Understanding Medicare Insurance

For millions of senior citizens across the United States, affordable insurance might not be possible without the existence of Medicare. Medicare is a publicly funded insurance program designed to provide affordable and reliable coverage to senior citizens who have retired and no longer make high enough wages to afford coverage from private insurance companies. Medicare’s basic structure has changed in the 45 years since it was signed into law by President Lyndon B. Johnson, but its goal remains the same. Let’s take a closer look at the basics of Medicare insurance.

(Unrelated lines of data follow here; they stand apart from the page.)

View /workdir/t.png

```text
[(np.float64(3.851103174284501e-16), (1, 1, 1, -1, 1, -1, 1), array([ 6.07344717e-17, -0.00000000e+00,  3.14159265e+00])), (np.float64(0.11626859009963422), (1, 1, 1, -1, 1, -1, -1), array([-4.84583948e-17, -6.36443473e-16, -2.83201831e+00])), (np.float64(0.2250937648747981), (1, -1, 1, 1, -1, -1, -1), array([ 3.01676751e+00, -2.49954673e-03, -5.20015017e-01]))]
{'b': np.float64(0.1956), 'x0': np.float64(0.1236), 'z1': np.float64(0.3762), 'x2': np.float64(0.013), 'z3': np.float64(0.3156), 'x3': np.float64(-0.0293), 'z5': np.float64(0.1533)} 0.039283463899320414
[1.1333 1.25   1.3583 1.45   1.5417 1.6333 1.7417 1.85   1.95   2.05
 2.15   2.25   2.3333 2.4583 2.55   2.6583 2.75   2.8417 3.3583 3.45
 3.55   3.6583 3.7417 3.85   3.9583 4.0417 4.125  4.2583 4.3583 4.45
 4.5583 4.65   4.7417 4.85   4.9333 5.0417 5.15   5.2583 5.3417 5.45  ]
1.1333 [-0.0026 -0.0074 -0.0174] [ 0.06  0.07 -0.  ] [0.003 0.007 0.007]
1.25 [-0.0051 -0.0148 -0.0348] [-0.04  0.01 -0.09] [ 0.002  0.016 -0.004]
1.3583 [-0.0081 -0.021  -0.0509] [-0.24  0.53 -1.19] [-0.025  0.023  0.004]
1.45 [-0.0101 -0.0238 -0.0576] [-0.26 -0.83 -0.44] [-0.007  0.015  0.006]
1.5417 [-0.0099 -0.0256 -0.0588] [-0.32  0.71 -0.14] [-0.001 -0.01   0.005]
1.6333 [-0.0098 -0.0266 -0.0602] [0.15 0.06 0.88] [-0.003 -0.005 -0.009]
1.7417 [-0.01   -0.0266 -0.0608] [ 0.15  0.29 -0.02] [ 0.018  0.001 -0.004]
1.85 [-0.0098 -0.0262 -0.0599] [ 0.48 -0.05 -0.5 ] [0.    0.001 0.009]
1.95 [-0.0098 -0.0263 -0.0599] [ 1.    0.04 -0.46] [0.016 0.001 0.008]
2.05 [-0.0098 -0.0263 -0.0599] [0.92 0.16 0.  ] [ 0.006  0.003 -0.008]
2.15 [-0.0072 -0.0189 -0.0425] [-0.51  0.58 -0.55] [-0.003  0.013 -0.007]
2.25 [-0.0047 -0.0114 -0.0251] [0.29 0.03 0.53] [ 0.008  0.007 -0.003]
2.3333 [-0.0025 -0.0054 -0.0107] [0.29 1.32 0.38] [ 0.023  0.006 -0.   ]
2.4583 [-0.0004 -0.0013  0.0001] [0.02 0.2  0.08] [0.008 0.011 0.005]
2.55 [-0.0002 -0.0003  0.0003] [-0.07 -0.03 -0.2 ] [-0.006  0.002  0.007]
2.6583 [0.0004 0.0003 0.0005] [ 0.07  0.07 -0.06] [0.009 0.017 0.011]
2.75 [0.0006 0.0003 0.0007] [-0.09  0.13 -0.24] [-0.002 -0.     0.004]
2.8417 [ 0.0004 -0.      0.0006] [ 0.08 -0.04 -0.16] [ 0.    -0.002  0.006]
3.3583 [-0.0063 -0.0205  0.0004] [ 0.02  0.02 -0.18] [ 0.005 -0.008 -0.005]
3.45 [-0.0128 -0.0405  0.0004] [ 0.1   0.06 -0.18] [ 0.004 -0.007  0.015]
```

When Medicare was first introduced it had just two parts, Part A and Part B. Medicare Part A is the portion that provides beneficiaries with hospital insurance. Part A covers expenses related to inpatient hospital care in critical access hospitals, inpatient rehabilitation facilities, and long-term care hospitals. For those who need extra services after a hospital stay, Part A also covers expenses related to stays in a skilled nursing facility, hospice, and when necessary for home health services. Medicare Part A is available to most Medicare eligible individuals without a monthly premium payment, though a deductible is attached.

Medicare Part B is the other half of the original Medicare which is responsible for general medical insurance. Part B covers expenses for general medical care and doctors visits as well as preventive services to help an individual maintain their health level and avoid hospital care. Medicare eligible individuals who are enrolled in Part A must enroll in Part B, there is a monthly premium for its coverage. Under Part B coverage, Medicare insurance usually covers 80% of an individual’s medical expenses.

The original Medicare program doesn’t provide enough coverage for certain individuals.  Additionally, gaps in the insurance coverage provided could leave beneficiaries holding the bag with some hefty bills. As a result Medicare began to offer Supplemental Insurance, otherwise known as Medigap. Medigap requires a monthly premium for its services but often times eliminate the out of pocket cost for beneficiaries by paying for copayments, coinsurance, and other deductibles that Part A and Part B left individuals open to paying themselves.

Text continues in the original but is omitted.